The aim of this study was to investigate immunological responses mediated by Tfh, Treg and B regulatory cells in responder SAA patients before and after omalizumab treatment in order to contribute to the definition of the effects of anti-IgE biological therapy on adaptive and innate immunity.

2 Materials and Methods

2.1 Study Population

Fifty-seven SAA patients (median age 53.3 ± 14.7; 38% males), followed at the Respiratory Diseases Unit of Siena University Hospital were included in the study from January 2019 to January 2020. Among these, 46 gave their written informed consent to participate in the study, which was approved by our Local Ethics Committee CEAVSE (code number 180712 and Markerlung 17431). Among these patients, 36 were excluded for different reasons: 28 reported concomitant diseases that can alter immunological data (ten were active smokers, seven had chronic obstructive pulmonary disease, four had autoimmune disorders, one had cancer, and six were diabetics), while eight patients were discontinued on omalizumab therapy (three for adverse reactions and one for a hypersensitivity reaction to omalizumab, three for non-adherence to the treatment, and one due to death in a car accident).

Ten SAA patients (median age 54.6 ± 7.5; 30% males) and ten healthy sex- and age-matched controls were finally included in the study.

SAA was diagnosed according to the Global Strategy for Asthma Management and Prevention, Global Initiative for Asthma (GINA) guidelines [20]. The results of the asthma control questionnaire (ACQ) and the asthma control test (ACT), physical examination and lung function tests at baseline and during follow-up were collected in a database. All SAA patients included in the study were treated with subcutaneous injections of omalizumab: dose and frequency of injections were calculated according to body weight and total serum IgE. Serum levels of IgE-specific allergens and nonspecific (total) IgE were measured by Immuno-CAP 250 (Thermo Fisher Scientific, Waltham, MA, USA), a highly automated system, requiring minimal hands-on time. The results were expressed as U/mL. Serum and blood sampling were obtained at baseline and after 6 months (T6) of therapy with omalizumab. The ten healthy controls (four male, age 48 ± 12 years) were normal on physical examination, and were all negative to the Immuno-CAP test. They had no history of asthma or allergy and were not on any medication. They were monitored for at least 12 months and did not develop any disease.

2.2 Lung Function Tests

The following lung function parameters were recorded according to ATS/ERS standards using a Jaeger body plethysmograph with corrections for temperature and barometric pressure: forced vital capacity (FVC), forced expiratory volume in the first second (FEV1), and FEV1/FVC ratio. All were expressed as percentages of predicted values. Lung function tests were performed at baseline and at follow-up.

2.3 Antibodies

Multicolour flow cytometric analysis was performed using the following fluorochrome-labelled anti-human monoclonal antibodies for measuring lymphocyte Th and Tfh subsets (CD4-APC-Vio770, CD45RA-PE-Vio770, CCR6-APC, CXCR3-VioBright FITC CXCR5 PerCP-Cy5.5, CCR4-PE) all from Miltenyi biotech. Tregs and Tfr were detected using BD Human Regulatory T Cell Cocktail (BD, San Jose, CA, USA), including CD4-FITC (clone SK3), CD25-PECy7 (clone 2A3), CD127 Alexa Fluor® 647 and adding CXCR5 PerCP-Cy5 and CD8 horizon450 (the last two from Biolegend). Bregs were detected using the following fluorochrome-labelled anti-human monoclonal antibodies: CD38-FITC CD1d-PE, CD19-PE-Cy7, CD5-PerCP-CY5.5, CD24-APC-H7 and CD27- BV510, all from BD Biosciences (San Jose, CA, USA).

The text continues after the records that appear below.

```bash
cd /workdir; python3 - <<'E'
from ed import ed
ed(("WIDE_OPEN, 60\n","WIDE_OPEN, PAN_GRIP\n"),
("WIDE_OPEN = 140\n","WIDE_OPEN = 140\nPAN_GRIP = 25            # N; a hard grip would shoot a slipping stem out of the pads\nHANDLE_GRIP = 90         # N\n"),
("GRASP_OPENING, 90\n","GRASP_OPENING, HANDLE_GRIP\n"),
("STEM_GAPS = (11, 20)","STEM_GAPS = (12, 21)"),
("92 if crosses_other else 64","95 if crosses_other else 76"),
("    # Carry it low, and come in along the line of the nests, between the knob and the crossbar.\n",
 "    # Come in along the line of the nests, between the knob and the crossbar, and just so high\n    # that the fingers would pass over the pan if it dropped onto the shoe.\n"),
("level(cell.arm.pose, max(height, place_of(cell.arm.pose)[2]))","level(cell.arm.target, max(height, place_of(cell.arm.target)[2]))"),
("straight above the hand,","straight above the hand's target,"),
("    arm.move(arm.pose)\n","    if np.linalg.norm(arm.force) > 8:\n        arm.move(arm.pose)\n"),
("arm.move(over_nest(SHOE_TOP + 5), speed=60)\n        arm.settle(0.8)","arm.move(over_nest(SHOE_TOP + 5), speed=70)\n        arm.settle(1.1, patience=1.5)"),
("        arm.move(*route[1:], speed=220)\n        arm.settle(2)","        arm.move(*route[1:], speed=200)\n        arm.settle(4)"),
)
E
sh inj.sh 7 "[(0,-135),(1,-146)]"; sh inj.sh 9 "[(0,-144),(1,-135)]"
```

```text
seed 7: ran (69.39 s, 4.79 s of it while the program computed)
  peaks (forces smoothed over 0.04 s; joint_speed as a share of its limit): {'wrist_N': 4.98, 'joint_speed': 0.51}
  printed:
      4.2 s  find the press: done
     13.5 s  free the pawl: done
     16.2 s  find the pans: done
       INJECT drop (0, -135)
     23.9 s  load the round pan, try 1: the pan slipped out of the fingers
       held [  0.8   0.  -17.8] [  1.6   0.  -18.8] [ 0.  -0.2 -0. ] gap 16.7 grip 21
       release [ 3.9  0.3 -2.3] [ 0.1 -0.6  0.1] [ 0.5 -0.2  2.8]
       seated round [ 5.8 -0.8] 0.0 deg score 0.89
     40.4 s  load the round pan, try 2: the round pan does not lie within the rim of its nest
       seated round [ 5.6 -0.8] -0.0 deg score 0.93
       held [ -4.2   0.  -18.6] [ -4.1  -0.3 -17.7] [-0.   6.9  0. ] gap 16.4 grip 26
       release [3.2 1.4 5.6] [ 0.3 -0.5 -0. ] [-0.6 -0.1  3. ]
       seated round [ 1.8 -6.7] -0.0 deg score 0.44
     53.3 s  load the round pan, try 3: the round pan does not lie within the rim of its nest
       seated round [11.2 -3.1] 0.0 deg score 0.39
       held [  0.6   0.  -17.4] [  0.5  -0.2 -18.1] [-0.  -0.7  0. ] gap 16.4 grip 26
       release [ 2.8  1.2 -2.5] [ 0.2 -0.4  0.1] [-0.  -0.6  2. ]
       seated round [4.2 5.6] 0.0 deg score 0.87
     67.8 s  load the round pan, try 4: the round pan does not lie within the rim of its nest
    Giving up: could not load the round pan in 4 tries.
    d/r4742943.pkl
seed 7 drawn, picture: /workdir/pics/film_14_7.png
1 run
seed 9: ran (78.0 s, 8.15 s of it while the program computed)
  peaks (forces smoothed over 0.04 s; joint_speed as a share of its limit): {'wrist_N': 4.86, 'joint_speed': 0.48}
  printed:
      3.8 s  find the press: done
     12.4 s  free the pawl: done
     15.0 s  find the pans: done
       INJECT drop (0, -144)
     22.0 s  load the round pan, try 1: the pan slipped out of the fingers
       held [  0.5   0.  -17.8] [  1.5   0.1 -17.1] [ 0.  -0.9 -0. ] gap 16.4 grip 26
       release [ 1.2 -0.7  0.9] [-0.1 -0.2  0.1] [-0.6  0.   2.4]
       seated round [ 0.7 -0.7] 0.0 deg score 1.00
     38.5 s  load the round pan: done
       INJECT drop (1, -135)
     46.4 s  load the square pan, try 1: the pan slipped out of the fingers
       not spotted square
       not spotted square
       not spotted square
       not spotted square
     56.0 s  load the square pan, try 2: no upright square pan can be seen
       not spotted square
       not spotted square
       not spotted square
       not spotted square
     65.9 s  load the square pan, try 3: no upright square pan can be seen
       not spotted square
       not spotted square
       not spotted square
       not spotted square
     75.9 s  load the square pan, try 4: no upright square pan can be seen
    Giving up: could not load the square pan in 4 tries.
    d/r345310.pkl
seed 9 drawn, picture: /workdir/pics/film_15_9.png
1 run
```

2.4 Preparation and Storage of Peripheral Blood Mononuclear Cells

Preparation and storage of peripheral blood mononuclear cells (PBMCs) was performed in the laboratory of the Respiratory Diseases Unit, Siena University Hospital (Italy) from January 2018 to June 2020. Peripheral blood samples after 8 h of fasting were drawn into a tube containing EDTA anticoagulant (BD Vacutainer® EDTA tubes, BD Biosciences) and processed within 8 h.

Briefly, a layer of blood was added to the same volume of Ficoll Histopaque®-1077 (Sigma-Aldrich, Burlington, MA, USA) in a 50 mL tube and centrifuged for 30 min at 1308g in a swinging-bucket rotor without brake. The mononuclear cell layer was transferred to a new conical tube (Corning® 50 mL centrifuge tubes, Sigma-Aldrich), adding 15 mL RPMI 1640 medium (Gibco®, Thermo Fisher Scientific), and centrifuged at 327g for 10 min. Supernatant was carefully removed and after being kept for 1 h at − 20 °C and overnight at − 80 °C, the cells were stored in liquid nitrogen until analysis.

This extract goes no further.